When he had finished, he talked to me a little about the story, and confided to me that he intended this, "The Cripple," to be his last. He was very much pleased with it; he thought it summed up all his methods, and that in a certain sense it presented symbolically his lesson, his imaginative message, to mankind. The reader may not recollect this story, since it is far from being the best known of Andersen's tales; nor is it really one of the most characteristic, for there is nothing supernatural or fantastic about it. It has, therefore, not been included in this collection. It presents a little complicated episode of humble manners. A gardener and his wife have five children, of whom the eldest, a fine boy, has the misfortune to be a bed-ridden cripple. The parents, worthy, narrow people, live engrossed in their materialistic interests, and when some one from whom a present is expected gives the cripple a book, they ungraciously say to one another, "He won't get fat on that." But it is a book of fairy tales, and the boy's whole spiritual life is awakened by the vistas these open for him in every direction. He finds two simple and direct parables, which he reads over and over again to his parents, and their hearts, too, are humanized and melted. Finally, a little dark bird, like the Emperor of China's nightingale, is presented to him, and in a supreme nervous effort to save its life the cripple regains the use of his own limbs. In this story Andersen intended to sum up the defense of fairy tales and of their teller. It was to be a sort of apologia for his whole poetical career, and he told me that it would be the latest of his writings. In this matter his mind afterward changed, for later in the same year, 1872, he composed " Auntie Toothache," inspired by his own sufferings, and it is with this story that the long series of his fairy tales ultimately closed with the original.

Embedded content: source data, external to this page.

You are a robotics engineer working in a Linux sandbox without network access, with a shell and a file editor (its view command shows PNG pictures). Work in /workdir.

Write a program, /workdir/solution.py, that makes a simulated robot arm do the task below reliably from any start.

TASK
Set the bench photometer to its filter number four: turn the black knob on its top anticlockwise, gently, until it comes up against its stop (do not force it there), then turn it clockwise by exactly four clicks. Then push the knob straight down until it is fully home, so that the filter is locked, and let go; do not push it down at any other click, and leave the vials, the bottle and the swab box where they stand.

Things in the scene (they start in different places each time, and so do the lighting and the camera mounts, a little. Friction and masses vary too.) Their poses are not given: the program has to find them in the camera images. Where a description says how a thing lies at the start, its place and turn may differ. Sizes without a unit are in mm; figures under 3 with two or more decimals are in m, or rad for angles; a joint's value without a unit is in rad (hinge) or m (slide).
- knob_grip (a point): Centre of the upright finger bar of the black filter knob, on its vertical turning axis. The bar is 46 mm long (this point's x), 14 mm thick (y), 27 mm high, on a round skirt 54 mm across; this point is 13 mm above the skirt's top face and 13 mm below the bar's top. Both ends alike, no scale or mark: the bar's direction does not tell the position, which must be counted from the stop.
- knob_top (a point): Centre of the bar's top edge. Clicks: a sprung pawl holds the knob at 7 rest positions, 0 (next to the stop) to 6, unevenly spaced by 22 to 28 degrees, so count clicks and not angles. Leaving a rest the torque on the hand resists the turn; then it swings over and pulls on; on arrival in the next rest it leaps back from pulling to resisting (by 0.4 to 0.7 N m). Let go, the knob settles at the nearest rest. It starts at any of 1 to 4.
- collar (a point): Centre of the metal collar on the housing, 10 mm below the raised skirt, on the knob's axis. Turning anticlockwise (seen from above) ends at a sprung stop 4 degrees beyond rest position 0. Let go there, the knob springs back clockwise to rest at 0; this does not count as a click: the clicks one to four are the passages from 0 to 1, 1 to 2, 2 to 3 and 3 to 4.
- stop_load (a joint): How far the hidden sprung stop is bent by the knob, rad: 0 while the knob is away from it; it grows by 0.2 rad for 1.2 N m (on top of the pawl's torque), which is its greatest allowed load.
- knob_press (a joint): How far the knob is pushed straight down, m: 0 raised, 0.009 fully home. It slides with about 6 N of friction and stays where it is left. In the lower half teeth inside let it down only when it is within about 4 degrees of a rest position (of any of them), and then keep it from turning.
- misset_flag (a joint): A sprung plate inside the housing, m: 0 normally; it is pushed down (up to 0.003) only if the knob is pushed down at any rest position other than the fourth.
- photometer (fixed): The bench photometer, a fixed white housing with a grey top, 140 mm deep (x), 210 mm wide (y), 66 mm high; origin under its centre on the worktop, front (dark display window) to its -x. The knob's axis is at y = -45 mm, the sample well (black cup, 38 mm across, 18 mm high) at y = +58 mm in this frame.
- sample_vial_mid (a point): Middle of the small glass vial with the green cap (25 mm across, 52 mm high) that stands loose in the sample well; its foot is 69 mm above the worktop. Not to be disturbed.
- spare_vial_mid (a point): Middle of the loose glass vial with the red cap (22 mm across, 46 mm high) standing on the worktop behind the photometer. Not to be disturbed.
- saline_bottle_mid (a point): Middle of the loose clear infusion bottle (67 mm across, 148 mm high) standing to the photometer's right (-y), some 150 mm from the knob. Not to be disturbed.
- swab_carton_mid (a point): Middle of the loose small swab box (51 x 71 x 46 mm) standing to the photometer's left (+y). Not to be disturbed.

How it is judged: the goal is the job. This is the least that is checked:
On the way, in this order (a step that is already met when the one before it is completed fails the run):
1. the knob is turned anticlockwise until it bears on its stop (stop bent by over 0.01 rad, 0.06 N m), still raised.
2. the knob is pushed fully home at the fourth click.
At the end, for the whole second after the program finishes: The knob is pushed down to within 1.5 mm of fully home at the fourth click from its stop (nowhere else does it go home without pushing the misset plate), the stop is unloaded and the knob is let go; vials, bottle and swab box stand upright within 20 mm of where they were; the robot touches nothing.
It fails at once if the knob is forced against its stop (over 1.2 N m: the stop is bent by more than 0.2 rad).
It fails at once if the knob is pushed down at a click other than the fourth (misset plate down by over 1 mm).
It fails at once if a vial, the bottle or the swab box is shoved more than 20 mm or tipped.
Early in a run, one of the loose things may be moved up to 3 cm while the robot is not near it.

He gradually realized that his work was done. In a most pathetic letter to me, on New Year's Day, 1875, he admitted that we must look for nothing more, that his bag of magic was emptied. After a long illness, however, his physical health seemed in large measure restored, and at the completion of his seventieth year, great festivities were arranged at Copenhagen and at Odense. The whole nation, from the Royal family down to the peasants in the country villages, kept Andersen's birthday as a holiday, and this attention soothed and pleased him. But his vital energy was now fast ebbing. He began to suffer great torture from an obscure complaint which puzzled the doctors. It was interesting that when he was dying Andersen expressed a curiosity to study the ancient Indian fables which are identified with the mythical name of Bidpai, and the death-bed of the greatest modern fabulist was strewn with translations and commentaries of his earliest fellow-craftsman of Hindustan. At last, on the 4th of August, 1875, he fell asleep in the room at Rolighed, where we were sitting when he read me "The Cripple" three years before. And out of that peaceful slumber he never woke again. His laborious and beautiful life had been the most enchanting of his fairy tales. It closed at last in honor and serenity. It will probably be centuries before Europe sees again a man in whom the same peculiar qualities of imagination are blended. She can never see one more blameless in his life, or inspired by an aim more delicate and guileless.

Edmund Gosse.

  1. For the facts of Andersen's life, the reader may be referred to Mr. R. Nisbet Bain's excellent "Biography," 1895, a work collected entirely from Danish sources.